When I come in to work at the day job I wear business casual, even though many other engineers there (JSC) wear jeans, sneakers, and space-related t-shirts. Why? Out of respect for the job. I feel if someone is paying me to do something I should respect that.
When I taught at a community college I was about the only adjunct that came in wearing a blazer and tie. I also addressed my students as Mr. or Ms. and by their last name. Why? To show respect to them. They were paying me to teach them.
When I am writing at home during working hours I have bathed, shaved, brushed my teeth and am in work clothes. (If I get up at 3:00 and can’t get back to sleep I’ll write in my nightclothes, but at 6:00am I go through my shower and get dressed routine.) Why? Because someone is paying me for what I am writing and I feel dressing properly and behaving professionally is the minimum level of respect I owe the words.
Mind those are my rules. I do not impose them on others. If they can do good work in jeans and ratty sneakers, more power to them. All I know is if I show the job respect I do a better job. (Come to think of it, so did my students. It is amazing how much better an 18-year-old who thought he or she was in an extra year of high school performs if they are treated with the dignity owed an adult.)
Gads, two posts in a couple of days showing me my unseriousness in writing. I always write in a rocker recliner typing on the computer in the living room wearing whatever I have on.
Guess I’ll never make the grade. It’s definitely harder than it looks.
Oh… (looks around) did you ever get the story I sent you in April?
As Dorothy says, You Do You. You can be professional in a recliner. It’s the mindset that goes with it. “I am here, I am writing.” Some of us do things differently.
“There are nine and sixty ways
Of constructing tribal lays,
And every single one of them is right!”
Some people need the external. And a lot of newbies do, because they don’t take it seriously ohterwise.
Yeah, I have no plans on changing where I write. Rocker recliner is it for me.
I do a lot of writing/editing in the recliner. Maybe because I’m getting old and putting my feet up is the best way to be comfortable.
I get a lot of writing done sitting in a rocking chair beside a fire in the fireplace, and my laptop. I think It works for me because I don’t have any games on the laptop, and the Internet connections are a PITA with none of my passwords saved . . .
But most of the times, It’s at the desk, uh, checking my fav sites too often . . .
I bought a laptop to do bills. I stop to check out my bookmarks after I write a bit, or when I have to figure out how I want to do something.

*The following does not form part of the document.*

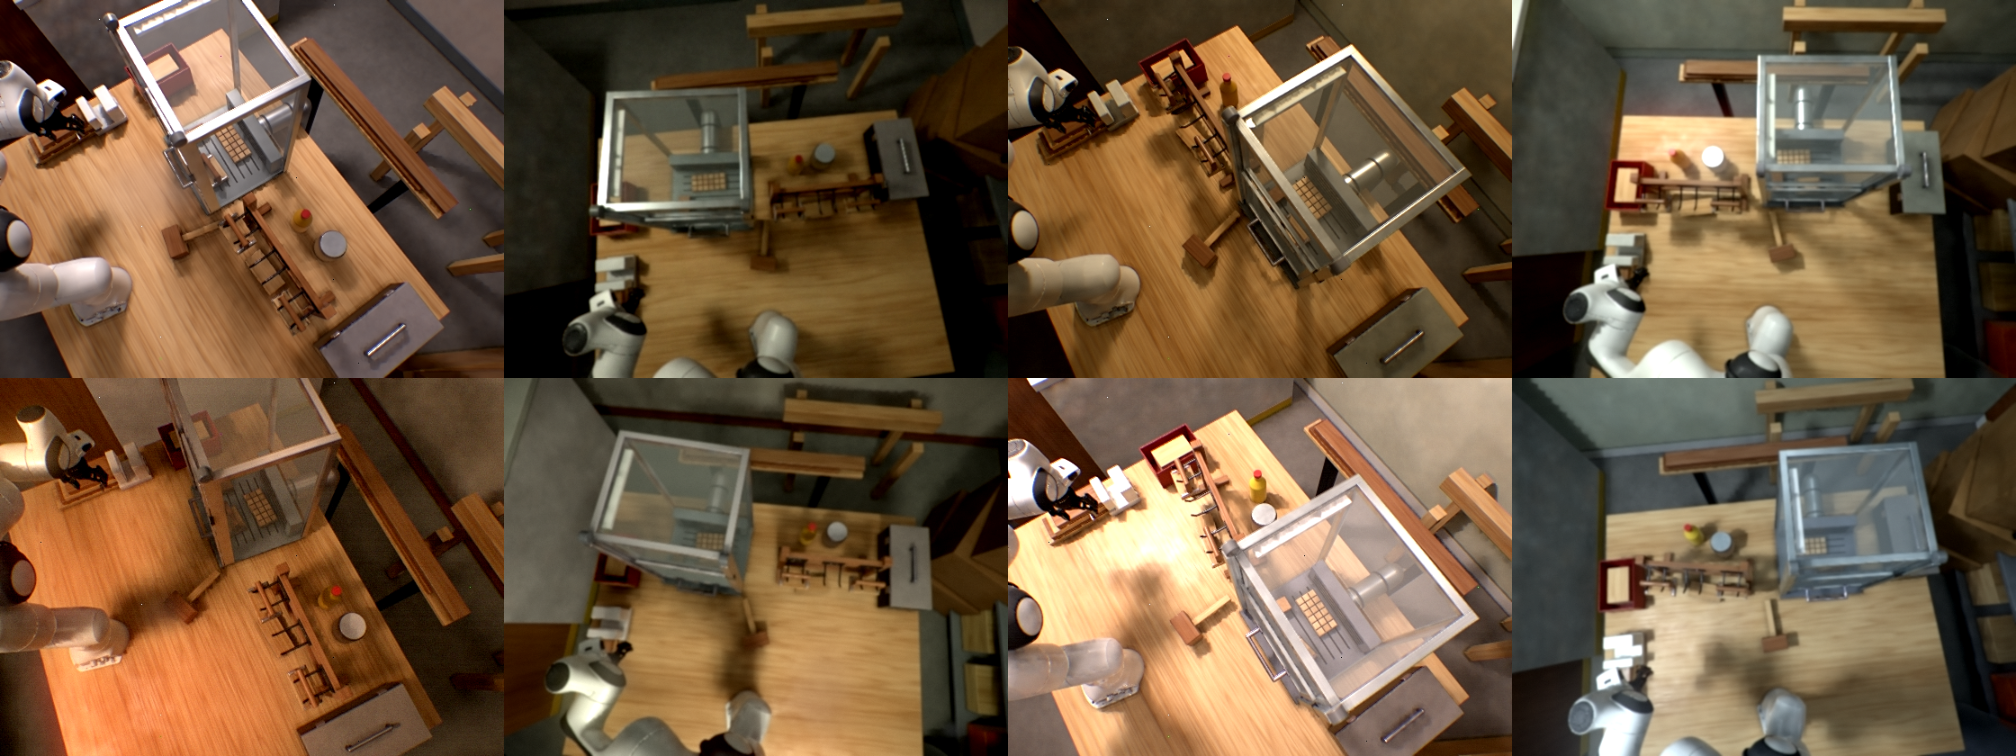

er…. Yes. I just have been first in Wedding limbo then in “What is this bug, and why won’t it leave me.”
BUT to that: You don’t have to have a desk, etc. I just find it helps for a lot of people.
No worries, no hurries. I’d just like to see what you think about it when you have time. It’s harder for me to type at a desk. Had to type for work, but we were required to stand, so I’m not used to it.
i wear a polo shirt to drive uber, and refer to them as my ‘work shirts’.